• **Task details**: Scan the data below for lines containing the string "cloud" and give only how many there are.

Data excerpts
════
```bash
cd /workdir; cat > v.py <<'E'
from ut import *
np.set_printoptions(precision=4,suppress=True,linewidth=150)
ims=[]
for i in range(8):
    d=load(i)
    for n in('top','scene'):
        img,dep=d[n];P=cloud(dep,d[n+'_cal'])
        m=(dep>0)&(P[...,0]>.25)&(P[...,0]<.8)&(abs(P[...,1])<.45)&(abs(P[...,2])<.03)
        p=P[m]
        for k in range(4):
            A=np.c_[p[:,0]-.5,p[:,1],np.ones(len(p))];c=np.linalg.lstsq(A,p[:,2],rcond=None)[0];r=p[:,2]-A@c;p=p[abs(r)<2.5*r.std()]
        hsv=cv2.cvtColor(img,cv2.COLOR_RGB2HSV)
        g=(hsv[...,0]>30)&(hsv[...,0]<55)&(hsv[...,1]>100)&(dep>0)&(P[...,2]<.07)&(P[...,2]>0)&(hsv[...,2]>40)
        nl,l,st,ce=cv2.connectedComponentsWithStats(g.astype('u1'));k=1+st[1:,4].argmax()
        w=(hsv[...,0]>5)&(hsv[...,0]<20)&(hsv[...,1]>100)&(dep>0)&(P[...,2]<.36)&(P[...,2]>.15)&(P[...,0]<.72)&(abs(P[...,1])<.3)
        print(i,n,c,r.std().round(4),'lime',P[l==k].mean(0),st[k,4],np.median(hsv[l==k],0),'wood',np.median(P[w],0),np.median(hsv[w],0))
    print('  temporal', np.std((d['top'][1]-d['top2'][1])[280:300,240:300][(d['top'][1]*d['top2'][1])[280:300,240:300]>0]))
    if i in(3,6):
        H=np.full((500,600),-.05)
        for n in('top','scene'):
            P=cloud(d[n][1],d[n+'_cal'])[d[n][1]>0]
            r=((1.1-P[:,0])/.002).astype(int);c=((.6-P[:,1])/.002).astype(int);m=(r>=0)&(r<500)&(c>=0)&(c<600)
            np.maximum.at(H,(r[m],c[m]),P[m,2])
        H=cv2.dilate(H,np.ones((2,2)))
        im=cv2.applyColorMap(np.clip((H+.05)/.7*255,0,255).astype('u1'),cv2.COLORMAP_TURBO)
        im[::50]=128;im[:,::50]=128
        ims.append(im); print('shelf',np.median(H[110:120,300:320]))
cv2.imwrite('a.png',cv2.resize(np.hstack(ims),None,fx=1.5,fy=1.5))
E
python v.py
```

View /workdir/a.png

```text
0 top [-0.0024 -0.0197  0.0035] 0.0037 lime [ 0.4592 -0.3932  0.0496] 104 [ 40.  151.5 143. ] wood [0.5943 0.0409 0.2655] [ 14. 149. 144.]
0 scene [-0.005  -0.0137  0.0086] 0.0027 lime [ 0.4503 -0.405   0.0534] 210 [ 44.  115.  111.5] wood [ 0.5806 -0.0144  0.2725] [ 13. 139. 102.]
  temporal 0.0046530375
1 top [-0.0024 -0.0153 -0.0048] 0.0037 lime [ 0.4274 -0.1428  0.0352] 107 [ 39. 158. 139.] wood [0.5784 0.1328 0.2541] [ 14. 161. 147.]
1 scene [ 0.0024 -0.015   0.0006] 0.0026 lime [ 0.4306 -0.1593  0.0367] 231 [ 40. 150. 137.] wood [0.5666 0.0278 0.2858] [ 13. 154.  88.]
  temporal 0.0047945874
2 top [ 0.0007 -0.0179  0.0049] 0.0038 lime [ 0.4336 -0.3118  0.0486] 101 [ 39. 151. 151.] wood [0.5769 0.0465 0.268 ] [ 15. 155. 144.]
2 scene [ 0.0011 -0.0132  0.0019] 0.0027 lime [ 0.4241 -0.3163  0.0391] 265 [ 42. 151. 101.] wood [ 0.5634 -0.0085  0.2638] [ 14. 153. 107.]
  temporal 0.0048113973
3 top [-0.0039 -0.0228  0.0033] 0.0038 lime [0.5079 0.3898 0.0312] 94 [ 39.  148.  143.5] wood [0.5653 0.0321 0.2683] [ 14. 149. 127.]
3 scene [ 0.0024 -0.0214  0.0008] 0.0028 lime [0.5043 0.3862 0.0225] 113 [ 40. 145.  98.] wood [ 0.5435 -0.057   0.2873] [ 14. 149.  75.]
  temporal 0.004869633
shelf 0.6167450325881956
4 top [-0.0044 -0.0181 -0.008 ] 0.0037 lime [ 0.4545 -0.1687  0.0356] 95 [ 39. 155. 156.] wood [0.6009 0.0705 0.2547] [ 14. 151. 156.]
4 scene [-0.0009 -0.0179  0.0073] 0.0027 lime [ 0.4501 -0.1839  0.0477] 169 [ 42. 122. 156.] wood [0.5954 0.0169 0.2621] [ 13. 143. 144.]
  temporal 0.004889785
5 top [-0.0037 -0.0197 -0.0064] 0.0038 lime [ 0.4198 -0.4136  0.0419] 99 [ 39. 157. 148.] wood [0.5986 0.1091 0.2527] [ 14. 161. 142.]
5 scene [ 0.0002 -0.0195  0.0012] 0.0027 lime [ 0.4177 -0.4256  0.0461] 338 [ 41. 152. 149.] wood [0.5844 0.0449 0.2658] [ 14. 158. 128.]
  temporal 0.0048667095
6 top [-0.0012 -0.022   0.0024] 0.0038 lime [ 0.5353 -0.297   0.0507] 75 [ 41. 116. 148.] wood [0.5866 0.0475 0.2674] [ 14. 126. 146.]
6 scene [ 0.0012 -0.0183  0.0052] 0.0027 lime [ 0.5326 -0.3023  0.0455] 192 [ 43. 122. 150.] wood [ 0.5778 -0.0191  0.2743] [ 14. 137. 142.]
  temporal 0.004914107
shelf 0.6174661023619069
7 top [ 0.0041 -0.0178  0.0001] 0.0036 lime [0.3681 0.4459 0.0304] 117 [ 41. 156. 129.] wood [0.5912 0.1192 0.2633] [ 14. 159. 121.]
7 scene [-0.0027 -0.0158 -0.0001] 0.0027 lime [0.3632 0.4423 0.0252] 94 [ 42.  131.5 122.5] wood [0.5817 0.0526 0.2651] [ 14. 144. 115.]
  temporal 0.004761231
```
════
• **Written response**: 2